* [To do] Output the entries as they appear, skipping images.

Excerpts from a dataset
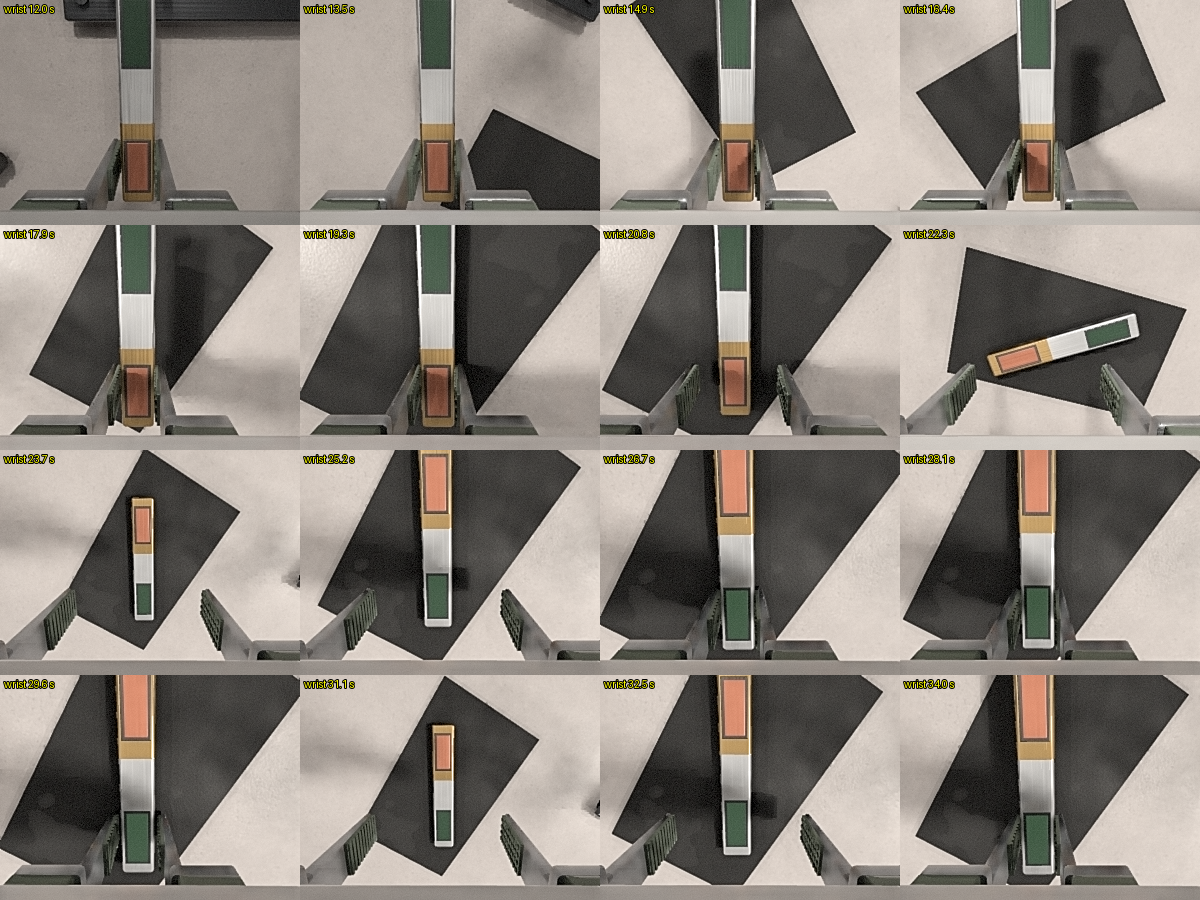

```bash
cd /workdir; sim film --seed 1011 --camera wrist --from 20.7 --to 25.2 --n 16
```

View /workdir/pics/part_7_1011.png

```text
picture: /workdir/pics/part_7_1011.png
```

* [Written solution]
```bash
cd /workdir; sim film --seed 1011 --camera wrist --from 20.7 --to 25.2 --n 16
```

View /workdir/pics/part_7_1011.png

```text
picture: /workdir/pics/part_7_1011.png
```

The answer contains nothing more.